There seems to be some confusion on whether we are still earning a commission on Duty Free sales. The answer is YES. The Duty Free Commission program is ongoing and procedures have not changed. Effective April 1, 2005, DFASS/Retail Travel Services, AA’s duty free vendor, took over administration of the program. In the future, quarterly commission checks will come directly from DFASS. This is one of those win/win situations in that as sales increase we are able to increase our earnings.

On Tuesday, American announced that the Tulsa maintenance base has won a contract to overhaul 29 jets owned by Synergy Aerospace Inc., a holding company for Latin American airlines. CEO Gerard Arpey reported that the deal is worth “tens of millions of dollars.” On this news, AMR shares rose nearly 10 percent, to close at $12.09 in Wednesday trading on the New York Stock Exchange.

In industry news this week, United Flight Attendants, represented by AFA-CWA, continue to fight against the decision of Bankruptcy Court Judge Eugene Wedoff to turn their pension plan over to the PBGC. The union gave notice Wednesday that it will appeal the May 10th decision allowing the airline to terminate all four of its pension plans. Meanwhile, negotiations between UAL and its machinists’ union stalled over pension issues hours before a bankruptcy court trial was to resume on the carrier’s efforts to abrogate the union’s contract.

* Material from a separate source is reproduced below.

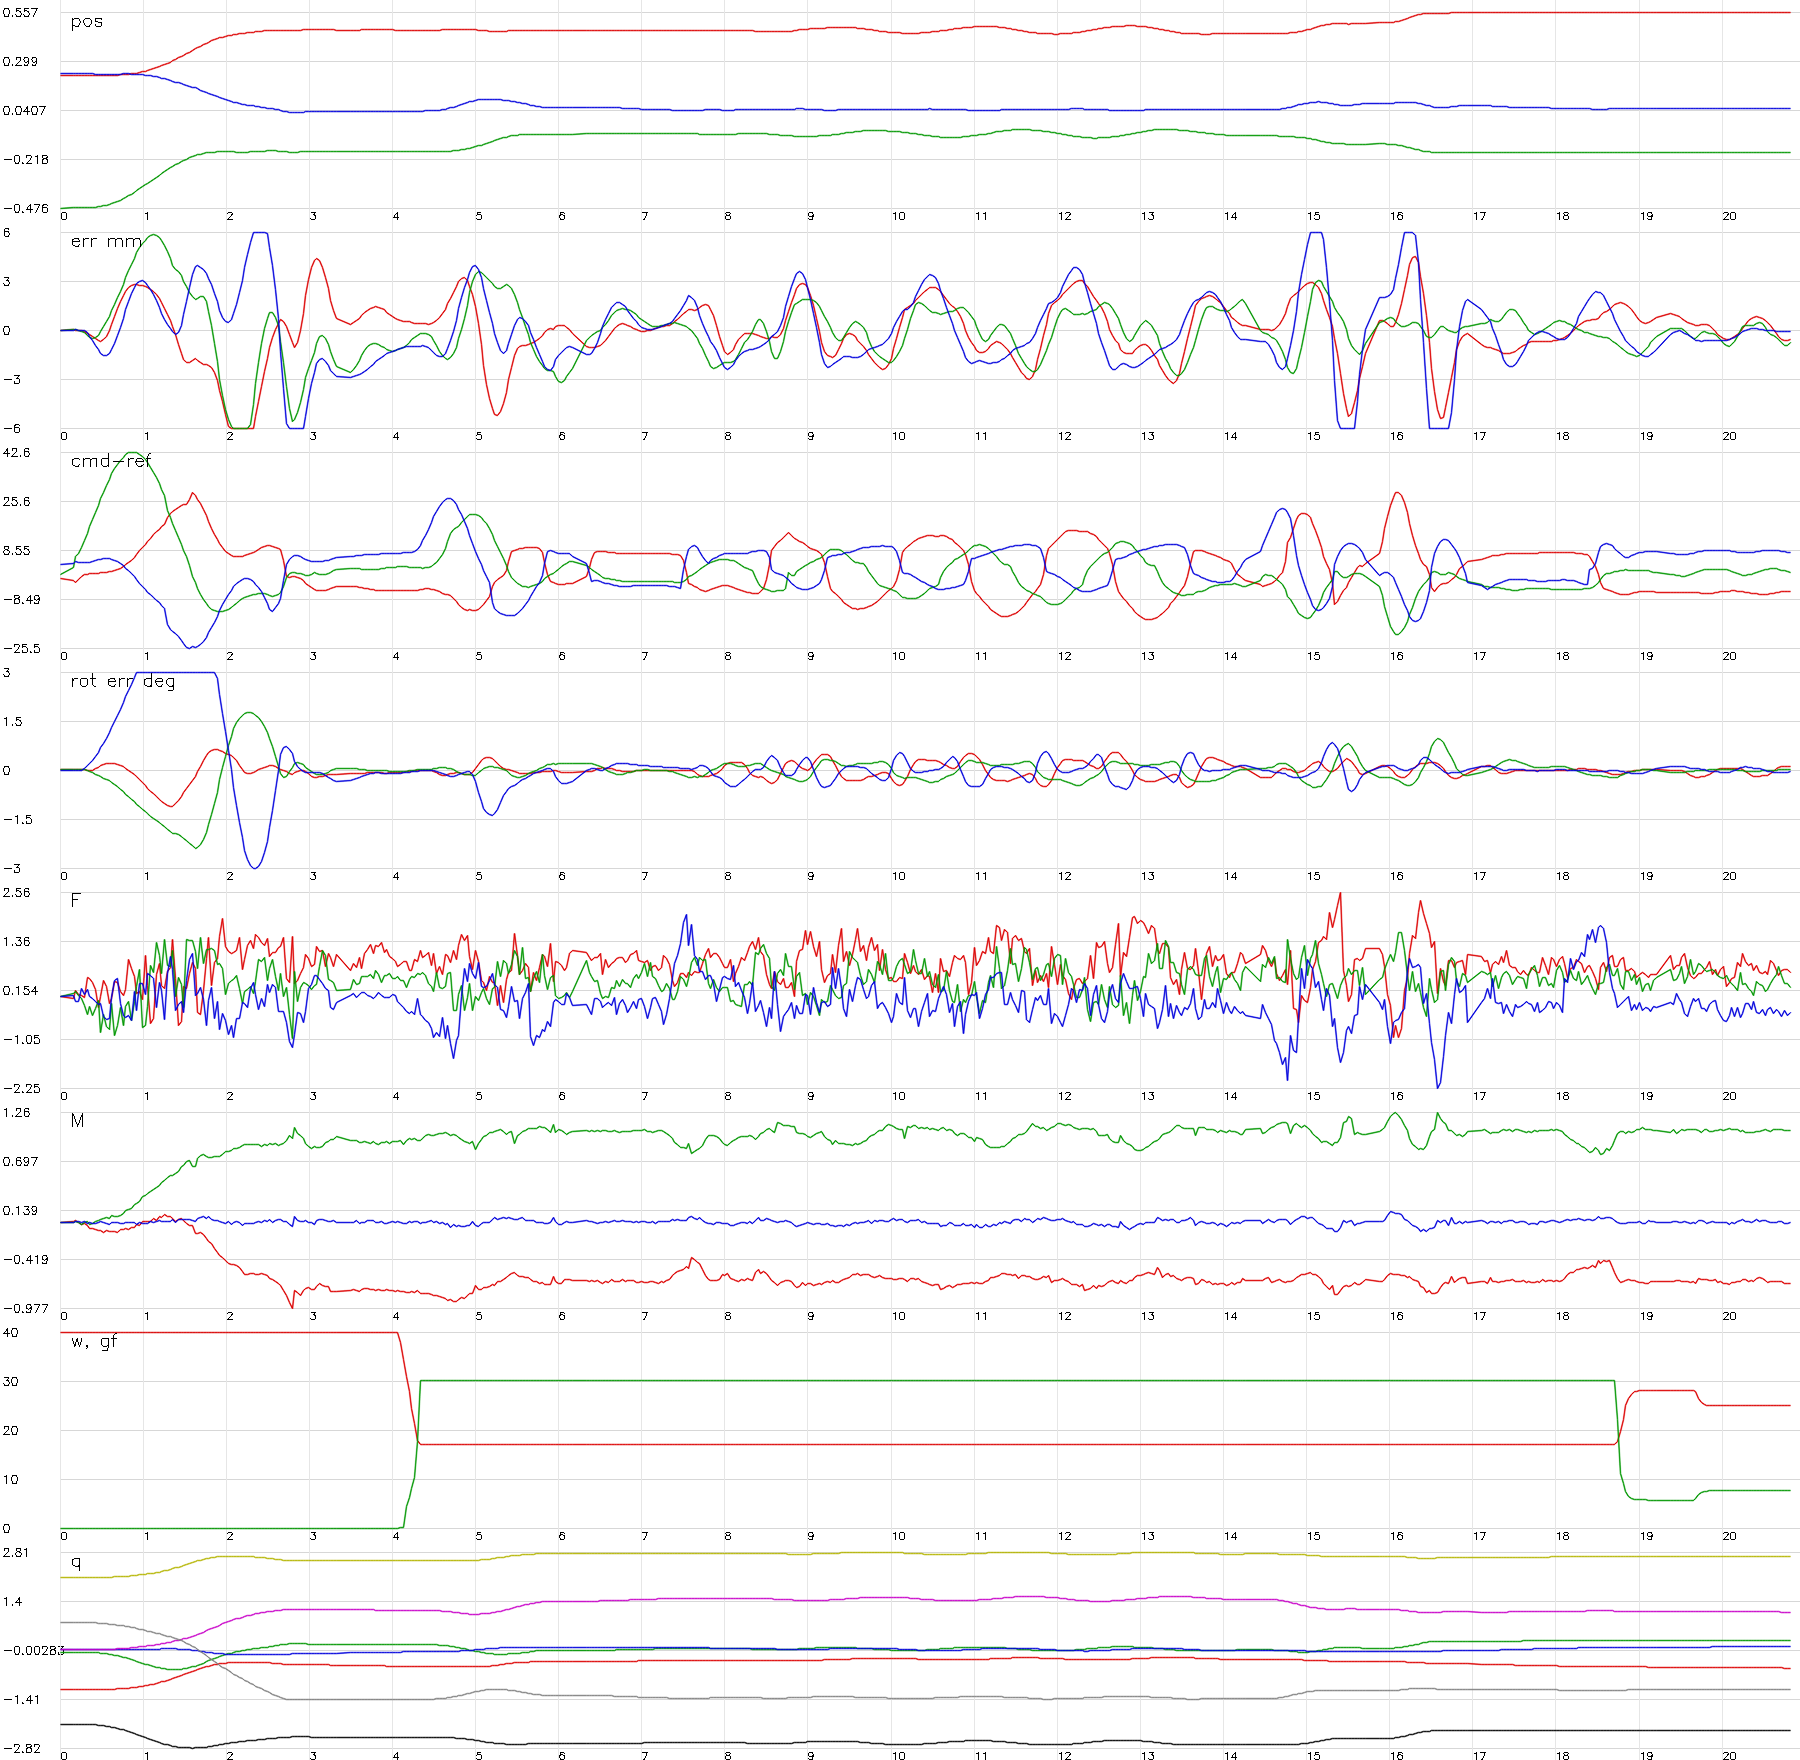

The impasse left looming the possibility of a strike by the IAM workers, who have threatened to walk out if lower pay and benefits are imposed without an agreement

Alaska Airlines this week cut 472 baggage handlers from its payroll at Seattle’s Sea-Tac Airport and replaced them with workers from a United Kingdom-based contracting firm. The IAM, which represents the baggage handlers, has sued the airline alleging that the carrier broke provisions of the federal Railway Labor Act. The union believes the workers are protected because their union is still in contract talks.

The Dallas Morning News this week reported that union officials representing air-traffic controllers warned that staffing at DFW will become “perilously low” if the rate of retirements continues to outpace the rate of new hires. By the end of this year, the approach control facility will operate with 25% fewer workers. The Federal Aviation Administration acknowledged the controller shortage.

That’s it for this week. Thanks for calling the APFA hotline.